“I’m not sheltering in a basement or standing in line for bread – in other words, I’m not in a warzone and can’t think about the war 24 hours a day,” said photographer Anastasia Tsayder (@anastasia_tsayder on Instagram), who lives in Moscow. “When do I remember the war? When I look out the window and see a panelka. That is probably the most powerful image of war that we encounter every day.”
Images of bombed-out apartment buildings not only signal catastrophe but serve as evidence that Russia is not just attacking military targets, as it claims, but is intentionally destroying the homes of ordinary Ukrainians. And since most of Ukraine’s housing stock was constructed in the post-Stalin era, these images typically show the iconic prefab concrete-slab panelki that sprung up across the Soviet Union in that period. Footage from Ukraine showing panelki reduced to rubble hits home, since many Russians are also still housed in the very same sort of buildings, or at least living among them.
In the 1950s, prefab concrete panels became a tool enabling the rapid construction of private apartments for a population that had largely been living in communal apartments or dormitory-like barracks. Nikita Khrushchev (Communist Party First Secretary from 1953 to 1964) implemented new architectural standards that enabled a program of nationwide, accelerated construction of small, low-ceilinged apartments with simple floorplans. Costs were kept down: toilets, sinks, and bathtubs were all in a single room (unlike the split bathrooms found in most communal apartments, spacious prerevolutionary apartments into which many families were crammed after the revolution); there were no elevators; and purely decorative elements or deviations from the standard floorplan were forbidden as “architectural excess.”
The fact that the apartments had small rooms, poor sound- and weatherproofing, questionable proportions, and were oppressively monotone didn’t prevent these unadorned – but private! – boxes from becoming dream homes for many Soviet citizens. They also felt like the first installment on a utopian future in which everyone would live in blissful equality.
The initial euphoria brought on by these Khrushchevki (their other nickname) faded rather quickly, and a few innovations were made to the standard design. Buildings began to be distinguished by added conveniences, as well as variations on the floorplan, dimensions, and heights: the classic Brezhnevki (named for Communist Party general secretary Leonid Brezhnev, who held that post from 1964 to 1982) were nine-stories high (rather than the initial five) and later grew even taller.
One important change was a lifting of the ban against aesthetic touches, resulting in neomodernist balconies, the addition of decorative tile to exteriors, carved wooden ornamentation along the roofline, and a choice of gratings over the first-floor windows (sunburst patterns were among the most popular).

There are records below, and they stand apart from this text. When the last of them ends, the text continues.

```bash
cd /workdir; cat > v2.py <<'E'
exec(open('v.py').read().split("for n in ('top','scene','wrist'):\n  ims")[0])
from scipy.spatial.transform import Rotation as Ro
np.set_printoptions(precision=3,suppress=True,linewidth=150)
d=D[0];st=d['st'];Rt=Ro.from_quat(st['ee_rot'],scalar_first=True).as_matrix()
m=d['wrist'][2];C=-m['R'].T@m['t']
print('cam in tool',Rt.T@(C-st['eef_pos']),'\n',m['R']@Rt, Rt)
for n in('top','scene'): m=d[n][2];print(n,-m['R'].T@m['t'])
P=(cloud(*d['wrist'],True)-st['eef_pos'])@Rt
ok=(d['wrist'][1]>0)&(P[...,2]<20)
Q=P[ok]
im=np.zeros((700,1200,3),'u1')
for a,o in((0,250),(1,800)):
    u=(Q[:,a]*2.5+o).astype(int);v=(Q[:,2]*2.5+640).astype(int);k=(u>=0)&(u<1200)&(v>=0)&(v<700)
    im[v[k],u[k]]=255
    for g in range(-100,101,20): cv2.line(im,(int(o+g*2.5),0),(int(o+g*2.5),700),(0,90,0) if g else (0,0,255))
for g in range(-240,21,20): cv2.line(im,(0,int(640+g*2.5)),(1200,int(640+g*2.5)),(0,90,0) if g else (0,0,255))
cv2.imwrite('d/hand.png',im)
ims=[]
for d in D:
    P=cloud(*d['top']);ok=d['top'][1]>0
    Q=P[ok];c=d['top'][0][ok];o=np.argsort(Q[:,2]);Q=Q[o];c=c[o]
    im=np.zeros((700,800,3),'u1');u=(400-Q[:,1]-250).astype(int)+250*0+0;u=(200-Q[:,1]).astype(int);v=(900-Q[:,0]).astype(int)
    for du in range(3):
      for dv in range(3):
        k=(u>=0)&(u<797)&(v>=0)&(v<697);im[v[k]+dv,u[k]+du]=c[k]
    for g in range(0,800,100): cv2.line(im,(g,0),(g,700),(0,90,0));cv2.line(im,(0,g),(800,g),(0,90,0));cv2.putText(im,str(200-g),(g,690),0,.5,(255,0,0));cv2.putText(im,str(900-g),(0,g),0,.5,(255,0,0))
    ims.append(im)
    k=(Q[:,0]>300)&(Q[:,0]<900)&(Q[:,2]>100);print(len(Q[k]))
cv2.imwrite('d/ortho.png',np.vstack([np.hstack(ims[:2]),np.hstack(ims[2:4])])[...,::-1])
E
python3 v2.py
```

These standard-design buildings did not manage to fully solve the housing problem or bring about a utopian Communist future, but they did transform urban landscapes, giving Soviet cities and towns a somewhat uniform look, albeit with a few custom flourishes based on local geography or culture. For example, in flood-prone neighborhoods along the Gulf of Finland, some St. Petersburg panelki were built on stilts, elevated by concrete supports that raised them several meters above the ground, saving the lower floors from mildew-inducing dampness. And in hilly Tbilisi, a “skybridge” cuts through several buildings all sitting at different elevations along a steep hillside, allowing for easy movement among them. In far-northern Syktyvkar, capital of the Komi Republic, traditional Komi decorative patterns adorn otherwise standard apartment blocks, and in Ufa, capital of Bashkortostan, you’ll find panelki decorated with Bashkir motifs.
After the Soviet Union collapsed, most people felt a sense of revulsion toward these relics of the Soviet past. “Standard” became a dirty word, and there was a rush to renovate apartments, expanding spaces by knocking down walls, or eliminating, for example, the storage cubbies hanging down from the ceiling. It became fashionable to replace the rectangular entries into the main room with arched openings. Fueled by an urge to replace the Soviet aesthetic, the evroremont (European-style renovations, using imported materials) became all the rage.
“Back then, I was listening to popular bands from England and lived in an imaginary Manchester,” said Tsayder, who curated a photography exhibit titled New Landscape, a study of the urban environment since the early aughts. “And I think it was the same for a huge number of people. The older generation didn’t pay much attention to its surroundings, because they were too busy just trying to survive, and young people were mentally off in other parts of the world. This is reflected in photographs from that period. Because between 2000 and 2010, most of the most popular photographers were photographing India, Cuba, and Mexico – nobody was taking pictures of Russia. But then, a sudden interest in that environment emerged.”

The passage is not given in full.